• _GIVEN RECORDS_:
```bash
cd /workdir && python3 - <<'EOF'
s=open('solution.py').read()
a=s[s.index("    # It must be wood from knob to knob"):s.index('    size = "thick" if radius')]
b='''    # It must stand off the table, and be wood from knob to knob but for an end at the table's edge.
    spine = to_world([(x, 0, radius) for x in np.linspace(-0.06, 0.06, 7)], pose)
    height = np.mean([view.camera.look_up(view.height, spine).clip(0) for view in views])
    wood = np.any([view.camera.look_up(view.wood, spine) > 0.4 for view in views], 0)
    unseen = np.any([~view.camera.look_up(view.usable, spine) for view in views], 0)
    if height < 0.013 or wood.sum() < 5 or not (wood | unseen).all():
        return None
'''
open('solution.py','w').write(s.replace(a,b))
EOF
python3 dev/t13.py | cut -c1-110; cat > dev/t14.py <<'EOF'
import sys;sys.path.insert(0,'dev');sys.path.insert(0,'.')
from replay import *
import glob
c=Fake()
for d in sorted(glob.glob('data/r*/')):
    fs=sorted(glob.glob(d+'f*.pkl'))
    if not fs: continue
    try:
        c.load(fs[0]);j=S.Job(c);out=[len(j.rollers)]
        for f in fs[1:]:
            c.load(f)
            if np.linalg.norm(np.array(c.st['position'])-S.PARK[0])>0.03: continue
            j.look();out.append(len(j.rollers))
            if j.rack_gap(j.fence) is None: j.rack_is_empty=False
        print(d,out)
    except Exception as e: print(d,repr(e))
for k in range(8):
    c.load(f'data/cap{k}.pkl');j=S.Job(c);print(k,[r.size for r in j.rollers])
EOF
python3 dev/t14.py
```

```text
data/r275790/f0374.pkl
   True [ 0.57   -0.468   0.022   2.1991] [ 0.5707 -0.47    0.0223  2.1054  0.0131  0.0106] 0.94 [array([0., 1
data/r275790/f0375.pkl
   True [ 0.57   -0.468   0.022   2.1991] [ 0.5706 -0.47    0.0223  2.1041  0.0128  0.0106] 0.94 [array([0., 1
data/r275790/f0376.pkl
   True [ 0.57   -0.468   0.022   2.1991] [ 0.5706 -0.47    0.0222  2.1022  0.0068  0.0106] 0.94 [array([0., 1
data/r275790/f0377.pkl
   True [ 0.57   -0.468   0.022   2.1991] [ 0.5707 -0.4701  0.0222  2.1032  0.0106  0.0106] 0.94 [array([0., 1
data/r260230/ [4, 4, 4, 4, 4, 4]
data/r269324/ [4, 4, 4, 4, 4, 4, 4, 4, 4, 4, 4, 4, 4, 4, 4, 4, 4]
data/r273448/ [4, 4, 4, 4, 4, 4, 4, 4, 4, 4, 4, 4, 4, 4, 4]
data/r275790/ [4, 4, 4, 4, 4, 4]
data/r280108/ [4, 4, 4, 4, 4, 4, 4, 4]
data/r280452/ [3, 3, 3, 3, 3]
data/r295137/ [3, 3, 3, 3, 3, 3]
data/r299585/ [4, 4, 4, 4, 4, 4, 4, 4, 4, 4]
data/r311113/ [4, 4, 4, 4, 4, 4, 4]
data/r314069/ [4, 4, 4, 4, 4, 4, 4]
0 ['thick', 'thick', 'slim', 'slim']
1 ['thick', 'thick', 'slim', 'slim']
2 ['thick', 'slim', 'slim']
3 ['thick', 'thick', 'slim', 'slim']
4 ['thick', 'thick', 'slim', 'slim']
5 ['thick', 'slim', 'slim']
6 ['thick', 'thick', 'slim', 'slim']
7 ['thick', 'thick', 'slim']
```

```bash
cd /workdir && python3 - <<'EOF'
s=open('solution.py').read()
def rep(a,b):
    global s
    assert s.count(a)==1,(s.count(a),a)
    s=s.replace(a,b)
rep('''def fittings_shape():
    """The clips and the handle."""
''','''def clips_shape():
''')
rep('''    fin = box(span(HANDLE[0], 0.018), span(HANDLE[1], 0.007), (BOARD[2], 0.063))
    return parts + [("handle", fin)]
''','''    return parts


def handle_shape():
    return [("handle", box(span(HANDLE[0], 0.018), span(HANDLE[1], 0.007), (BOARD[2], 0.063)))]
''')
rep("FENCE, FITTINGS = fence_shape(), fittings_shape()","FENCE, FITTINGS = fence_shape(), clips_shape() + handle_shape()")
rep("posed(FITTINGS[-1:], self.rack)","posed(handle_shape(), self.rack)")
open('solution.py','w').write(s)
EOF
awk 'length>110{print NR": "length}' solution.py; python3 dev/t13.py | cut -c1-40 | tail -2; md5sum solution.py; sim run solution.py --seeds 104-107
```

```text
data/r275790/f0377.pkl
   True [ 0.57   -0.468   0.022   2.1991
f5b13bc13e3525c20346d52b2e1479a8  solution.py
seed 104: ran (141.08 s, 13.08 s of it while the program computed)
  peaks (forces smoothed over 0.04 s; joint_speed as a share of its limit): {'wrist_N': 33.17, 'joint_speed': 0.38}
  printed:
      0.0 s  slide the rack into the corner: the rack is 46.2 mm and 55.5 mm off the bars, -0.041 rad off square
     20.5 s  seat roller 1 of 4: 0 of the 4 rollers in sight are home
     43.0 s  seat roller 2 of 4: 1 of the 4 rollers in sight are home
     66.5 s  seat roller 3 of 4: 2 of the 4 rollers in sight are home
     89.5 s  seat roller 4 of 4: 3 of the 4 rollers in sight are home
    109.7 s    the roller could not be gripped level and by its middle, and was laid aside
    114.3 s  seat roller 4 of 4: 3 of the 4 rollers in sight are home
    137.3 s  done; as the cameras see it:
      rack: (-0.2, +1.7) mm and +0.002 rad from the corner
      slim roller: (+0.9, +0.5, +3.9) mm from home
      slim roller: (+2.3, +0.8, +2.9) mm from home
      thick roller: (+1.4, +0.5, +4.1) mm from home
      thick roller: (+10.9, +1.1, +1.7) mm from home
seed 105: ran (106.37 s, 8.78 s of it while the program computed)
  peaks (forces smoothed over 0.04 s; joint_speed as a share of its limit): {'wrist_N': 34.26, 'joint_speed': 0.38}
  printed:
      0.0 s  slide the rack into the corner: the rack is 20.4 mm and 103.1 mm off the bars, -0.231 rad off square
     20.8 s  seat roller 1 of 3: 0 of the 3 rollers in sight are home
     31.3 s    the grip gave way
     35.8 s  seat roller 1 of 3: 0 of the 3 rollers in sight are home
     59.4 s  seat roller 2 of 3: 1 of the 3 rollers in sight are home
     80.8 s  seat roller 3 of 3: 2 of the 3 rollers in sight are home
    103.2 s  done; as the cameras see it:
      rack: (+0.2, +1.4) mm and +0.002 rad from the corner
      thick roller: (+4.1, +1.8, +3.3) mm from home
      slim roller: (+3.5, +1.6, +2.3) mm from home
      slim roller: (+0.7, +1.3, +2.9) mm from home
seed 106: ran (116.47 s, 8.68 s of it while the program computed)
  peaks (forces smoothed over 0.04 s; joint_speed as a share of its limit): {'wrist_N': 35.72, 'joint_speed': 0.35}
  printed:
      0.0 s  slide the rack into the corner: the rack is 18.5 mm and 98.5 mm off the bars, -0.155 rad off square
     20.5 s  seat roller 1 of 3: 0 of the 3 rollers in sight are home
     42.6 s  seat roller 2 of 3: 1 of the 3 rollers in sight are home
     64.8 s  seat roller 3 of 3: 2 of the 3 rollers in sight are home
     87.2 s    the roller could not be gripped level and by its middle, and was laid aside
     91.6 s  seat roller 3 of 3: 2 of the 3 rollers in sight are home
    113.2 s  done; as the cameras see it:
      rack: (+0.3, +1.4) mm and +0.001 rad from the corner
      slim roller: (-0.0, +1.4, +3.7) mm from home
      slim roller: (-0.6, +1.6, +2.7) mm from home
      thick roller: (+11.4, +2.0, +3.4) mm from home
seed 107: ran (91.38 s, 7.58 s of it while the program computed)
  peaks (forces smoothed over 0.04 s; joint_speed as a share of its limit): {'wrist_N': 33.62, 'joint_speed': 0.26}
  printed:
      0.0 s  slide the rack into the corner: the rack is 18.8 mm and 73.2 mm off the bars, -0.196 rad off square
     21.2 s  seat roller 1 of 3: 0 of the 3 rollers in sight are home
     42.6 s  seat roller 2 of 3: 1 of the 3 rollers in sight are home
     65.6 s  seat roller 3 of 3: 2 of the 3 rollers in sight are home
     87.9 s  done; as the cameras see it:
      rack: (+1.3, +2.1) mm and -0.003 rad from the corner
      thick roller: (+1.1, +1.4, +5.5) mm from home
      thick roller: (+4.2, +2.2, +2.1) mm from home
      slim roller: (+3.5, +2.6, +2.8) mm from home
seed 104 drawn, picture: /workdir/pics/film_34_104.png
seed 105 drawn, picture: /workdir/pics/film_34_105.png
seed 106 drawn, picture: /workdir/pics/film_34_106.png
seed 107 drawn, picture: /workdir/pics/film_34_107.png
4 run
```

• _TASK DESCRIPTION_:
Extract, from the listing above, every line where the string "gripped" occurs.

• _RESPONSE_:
    109.7 s    the roller could not be gripped level and by its middle, and was laid aside
     87.2 s    the roller could not be gripped level and by its middle, and was laid aside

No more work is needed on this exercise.